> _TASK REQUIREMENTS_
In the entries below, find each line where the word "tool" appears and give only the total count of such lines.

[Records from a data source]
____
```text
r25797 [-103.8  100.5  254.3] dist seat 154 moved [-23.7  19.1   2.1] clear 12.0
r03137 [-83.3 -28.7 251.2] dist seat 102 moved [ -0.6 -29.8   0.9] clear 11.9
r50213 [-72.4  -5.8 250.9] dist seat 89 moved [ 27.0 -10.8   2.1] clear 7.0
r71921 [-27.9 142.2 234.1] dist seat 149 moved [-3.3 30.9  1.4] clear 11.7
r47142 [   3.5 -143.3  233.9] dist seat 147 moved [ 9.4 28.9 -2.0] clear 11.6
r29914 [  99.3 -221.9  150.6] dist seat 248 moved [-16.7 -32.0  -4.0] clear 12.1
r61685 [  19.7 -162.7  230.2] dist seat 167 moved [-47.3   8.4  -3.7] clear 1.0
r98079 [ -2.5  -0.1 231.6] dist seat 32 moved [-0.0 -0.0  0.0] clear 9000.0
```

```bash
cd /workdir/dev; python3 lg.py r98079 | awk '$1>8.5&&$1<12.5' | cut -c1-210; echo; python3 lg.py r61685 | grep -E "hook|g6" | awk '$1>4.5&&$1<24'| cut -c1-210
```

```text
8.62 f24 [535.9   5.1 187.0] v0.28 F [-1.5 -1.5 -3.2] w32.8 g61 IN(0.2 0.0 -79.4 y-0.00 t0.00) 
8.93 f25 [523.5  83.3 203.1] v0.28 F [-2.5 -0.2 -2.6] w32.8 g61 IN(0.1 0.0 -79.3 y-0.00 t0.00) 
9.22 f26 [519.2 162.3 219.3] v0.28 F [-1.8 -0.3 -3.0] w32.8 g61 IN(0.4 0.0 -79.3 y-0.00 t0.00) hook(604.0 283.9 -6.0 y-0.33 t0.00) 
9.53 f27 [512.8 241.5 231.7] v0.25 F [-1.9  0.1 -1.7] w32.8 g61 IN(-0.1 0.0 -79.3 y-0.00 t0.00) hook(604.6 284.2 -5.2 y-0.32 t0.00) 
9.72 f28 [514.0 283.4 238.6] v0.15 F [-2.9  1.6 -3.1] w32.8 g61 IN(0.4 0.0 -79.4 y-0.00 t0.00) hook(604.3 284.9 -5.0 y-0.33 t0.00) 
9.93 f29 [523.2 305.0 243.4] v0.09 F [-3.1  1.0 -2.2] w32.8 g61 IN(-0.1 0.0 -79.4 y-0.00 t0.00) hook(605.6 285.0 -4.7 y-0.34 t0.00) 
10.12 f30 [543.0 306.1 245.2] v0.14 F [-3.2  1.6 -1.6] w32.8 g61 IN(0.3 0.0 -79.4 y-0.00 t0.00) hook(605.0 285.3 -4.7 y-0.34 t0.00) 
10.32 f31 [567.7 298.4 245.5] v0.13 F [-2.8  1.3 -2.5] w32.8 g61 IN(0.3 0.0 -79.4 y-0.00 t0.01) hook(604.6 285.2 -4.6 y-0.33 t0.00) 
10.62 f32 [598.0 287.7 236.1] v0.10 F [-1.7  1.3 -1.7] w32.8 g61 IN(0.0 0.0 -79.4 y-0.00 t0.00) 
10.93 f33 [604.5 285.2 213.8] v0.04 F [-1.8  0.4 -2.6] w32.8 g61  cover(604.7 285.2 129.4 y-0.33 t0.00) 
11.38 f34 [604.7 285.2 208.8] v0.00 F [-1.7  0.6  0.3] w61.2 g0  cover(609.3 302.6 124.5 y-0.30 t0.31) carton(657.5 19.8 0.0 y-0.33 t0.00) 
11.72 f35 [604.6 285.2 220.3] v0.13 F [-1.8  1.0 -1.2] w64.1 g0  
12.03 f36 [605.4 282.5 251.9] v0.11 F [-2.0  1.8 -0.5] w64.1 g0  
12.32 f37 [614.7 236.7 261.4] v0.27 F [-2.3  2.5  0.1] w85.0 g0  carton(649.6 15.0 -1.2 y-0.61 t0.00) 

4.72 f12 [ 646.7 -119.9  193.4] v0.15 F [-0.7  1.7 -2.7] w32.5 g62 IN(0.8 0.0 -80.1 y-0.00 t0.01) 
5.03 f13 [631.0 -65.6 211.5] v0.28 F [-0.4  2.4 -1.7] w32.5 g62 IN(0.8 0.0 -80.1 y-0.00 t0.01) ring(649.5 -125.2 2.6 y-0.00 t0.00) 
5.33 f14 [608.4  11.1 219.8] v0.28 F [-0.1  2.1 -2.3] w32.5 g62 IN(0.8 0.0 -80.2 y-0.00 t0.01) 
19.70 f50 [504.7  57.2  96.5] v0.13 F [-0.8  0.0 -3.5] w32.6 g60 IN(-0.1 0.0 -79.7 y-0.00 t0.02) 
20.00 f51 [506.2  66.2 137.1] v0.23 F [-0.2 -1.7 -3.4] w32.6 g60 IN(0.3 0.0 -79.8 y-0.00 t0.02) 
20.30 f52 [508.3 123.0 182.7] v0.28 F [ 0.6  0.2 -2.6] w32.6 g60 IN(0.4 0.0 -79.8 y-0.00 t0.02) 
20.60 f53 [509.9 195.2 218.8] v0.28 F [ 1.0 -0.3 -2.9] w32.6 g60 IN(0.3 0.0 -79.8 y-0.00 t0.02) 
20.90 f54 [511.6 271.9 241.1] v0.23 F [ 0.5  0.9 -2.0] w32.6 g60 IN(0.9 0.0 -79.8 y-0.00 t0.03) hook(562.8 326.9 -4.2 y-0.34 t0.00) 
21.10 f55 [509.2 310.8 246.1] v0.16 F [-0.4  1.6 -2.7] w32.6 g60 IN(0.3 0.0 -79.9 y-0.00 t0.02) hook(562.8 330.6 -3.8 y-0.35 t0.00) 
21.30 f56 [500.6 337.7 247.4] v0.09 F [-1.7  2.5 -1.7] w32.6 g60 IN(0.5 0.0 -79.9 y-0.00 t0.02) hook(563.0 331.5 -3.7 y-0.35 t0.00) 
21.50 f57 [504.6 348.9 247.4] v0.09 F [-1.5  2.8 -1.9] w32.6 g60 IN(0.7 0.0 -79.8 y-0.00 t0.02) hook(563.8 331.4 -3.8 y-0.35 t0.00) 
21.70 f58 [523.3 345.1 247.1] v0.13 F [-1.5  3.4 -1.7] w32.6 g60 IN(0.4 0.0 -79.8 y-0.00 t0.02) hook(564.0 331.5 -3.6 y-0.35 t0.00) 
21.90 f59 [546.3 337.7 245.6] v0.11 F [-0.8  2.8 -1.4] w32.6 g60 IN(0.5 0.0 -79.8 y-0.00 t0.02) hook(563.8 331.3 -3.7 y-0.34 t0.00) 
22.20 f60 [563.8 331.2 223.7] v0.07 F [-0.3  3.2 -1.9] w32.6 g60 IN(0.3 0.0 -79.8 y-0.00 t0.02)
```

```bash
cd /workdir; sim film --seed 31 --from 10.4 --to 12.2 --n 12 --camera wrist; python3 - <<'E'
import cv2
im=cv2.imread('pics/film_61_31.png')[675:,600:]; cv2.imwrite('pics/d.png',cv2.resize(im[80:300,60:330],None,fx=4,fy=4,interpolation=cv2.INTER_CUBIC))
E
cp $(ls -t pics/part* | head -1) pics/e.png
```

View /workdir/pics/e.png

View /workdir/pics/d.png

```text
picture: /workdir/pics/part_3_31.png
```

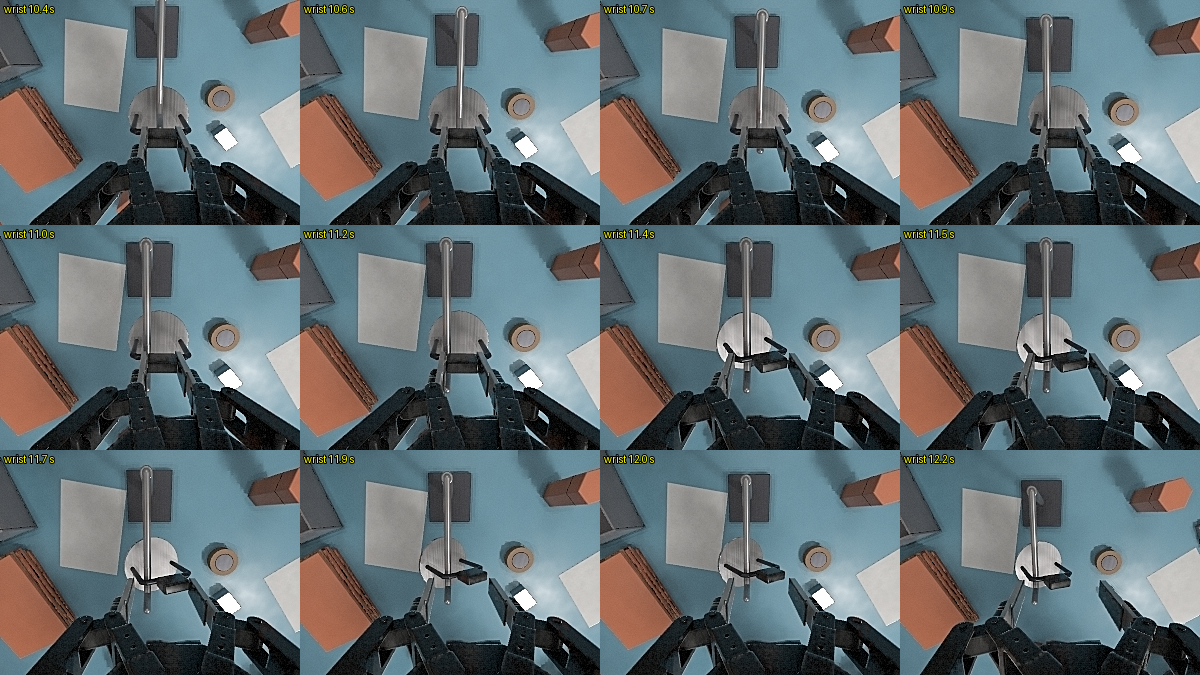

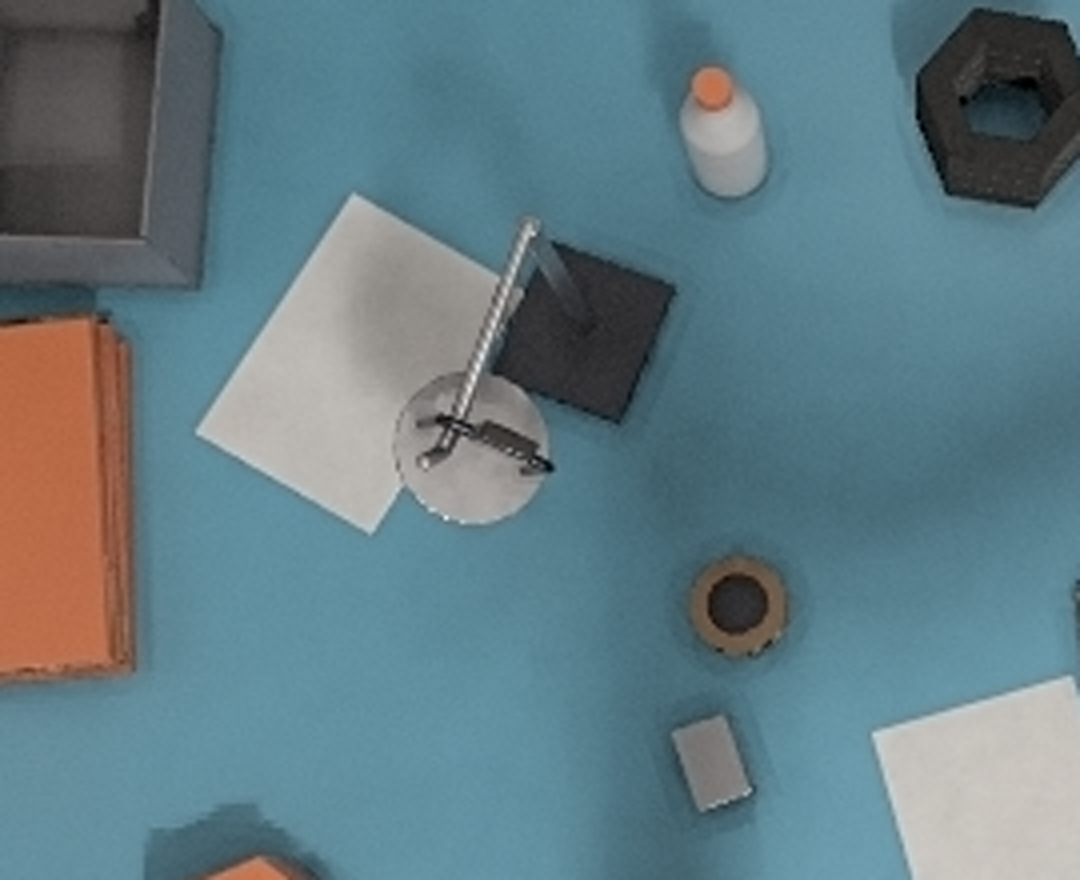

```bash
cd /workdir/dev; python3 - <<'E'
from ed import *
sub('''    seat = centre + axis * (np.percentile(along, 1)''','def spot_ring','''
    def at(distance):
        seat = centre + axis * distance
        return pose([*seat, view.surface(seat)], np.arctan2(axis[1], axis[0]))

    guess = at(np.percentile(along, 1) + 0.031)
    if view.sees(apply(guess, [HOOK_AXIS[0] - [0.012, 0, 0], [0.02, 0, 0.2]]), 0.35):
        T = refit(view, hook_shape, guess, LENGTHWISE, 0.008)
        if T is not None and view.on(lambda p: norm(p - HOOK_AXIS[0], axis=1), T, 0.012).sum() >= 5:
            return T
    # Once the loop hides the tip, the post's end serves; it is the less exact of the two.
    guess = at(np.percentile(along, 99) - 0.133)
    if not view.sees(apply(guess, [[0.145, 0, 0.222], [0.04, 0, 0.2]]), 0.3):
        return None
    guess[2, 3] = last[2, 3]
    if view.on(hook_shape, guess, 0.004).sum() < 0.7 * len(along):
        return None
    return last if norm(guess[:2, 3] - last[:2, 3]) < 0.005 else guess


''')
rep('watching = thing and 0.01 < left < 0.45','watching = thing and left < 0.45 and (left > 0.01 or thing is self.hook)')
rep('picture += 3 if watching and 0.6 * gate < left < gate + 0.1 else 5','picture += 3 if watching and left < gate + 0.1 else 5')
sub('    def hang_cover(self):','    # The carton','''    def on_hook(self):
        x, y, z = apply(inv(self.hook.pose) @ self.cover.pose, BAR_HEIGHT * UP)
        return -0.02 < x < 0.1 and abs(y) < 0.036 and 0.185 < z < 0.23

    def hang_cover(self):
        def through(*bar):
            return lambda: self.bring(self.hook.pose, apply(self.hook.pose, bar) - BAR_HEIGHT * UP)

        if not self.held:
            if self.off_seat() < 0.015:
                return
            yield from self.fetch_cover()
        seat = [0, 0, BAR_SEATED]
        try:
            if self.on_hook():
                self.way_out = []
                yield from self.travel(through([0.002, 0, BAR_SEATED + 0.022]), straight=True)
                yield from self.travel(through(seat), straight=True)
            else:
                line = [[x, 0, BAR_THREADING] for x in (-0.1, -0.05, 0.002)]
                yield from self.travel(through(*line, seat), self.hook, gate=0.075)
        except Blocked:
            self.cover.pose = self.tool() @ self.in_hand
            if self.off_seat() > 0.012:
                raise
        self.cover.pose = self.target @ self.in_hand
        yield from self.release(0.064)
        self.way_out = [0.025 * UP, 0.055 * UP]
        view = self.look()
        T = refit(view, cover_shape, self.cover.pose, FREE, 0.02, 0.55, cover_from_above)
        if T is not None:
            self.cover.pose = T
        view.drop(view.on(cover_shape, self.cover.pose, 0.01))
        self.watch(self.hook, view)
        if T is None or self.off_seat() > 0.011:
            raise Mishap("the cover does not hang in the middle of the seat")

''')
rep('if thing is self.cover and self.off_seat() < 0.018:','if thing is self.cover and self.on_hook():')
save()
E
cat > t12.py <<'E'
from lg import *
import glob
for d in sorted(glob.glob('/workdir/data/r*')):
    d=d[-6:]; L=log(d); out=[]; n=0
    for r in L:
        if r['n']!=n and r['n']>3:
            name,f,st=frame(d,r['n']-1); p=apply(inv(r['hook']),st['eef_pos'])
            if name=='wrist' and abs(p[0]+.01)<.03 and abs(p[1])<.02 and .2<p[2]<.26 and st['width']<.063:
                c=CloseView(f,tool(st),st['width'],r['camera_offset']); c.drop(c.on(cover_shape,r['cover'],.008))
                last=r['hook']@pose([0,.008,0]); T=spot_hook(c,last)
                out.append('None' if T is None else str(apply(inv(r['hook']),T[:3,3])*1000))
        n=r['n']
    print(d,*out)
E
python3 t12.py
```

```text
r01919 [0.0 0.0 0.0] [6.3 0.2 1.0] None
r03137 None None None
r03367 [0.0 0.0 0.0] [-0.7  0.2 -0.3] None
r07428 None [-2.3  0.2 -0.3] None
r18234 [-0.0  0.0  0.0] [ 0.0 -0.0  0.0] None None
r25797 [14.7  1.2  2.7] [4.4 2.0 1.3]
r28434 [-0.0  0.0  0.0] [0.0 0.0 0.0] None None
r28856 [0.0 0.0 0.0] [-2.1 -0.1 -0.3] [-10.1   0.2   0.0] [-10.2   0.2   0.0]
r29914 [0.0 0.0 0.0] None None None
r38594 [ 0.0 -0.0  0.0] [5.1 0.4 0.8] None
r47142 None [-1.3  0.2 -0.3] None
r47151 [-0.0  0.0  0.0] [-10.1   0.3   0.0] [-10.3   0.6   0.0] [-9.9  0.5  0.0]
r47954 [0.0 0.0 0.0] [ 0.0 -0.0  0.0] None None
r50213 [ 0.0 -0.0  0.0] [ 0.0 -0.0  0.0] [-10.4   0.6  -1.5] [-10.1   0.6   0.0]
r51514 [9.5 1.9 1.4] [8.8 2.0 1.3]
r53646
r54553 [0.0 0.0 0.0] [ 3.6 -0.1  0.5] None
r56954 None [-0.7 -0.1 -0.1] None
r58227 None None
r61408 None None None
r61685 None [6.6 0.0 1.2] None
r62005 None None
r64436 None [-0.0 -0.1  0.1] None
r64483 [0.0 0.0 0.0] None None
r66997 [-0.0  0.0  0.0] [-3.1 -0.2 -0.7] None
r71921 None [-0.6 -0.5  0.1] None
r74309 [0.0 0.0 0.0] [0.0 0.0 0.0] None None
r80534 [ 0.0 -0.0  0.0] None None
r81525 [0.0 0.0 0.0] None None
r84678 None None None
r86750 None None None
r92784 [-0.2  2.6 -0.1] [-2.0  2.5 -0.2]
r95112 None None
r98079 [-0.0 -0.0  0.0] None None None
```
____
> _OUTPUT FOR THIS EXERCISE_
2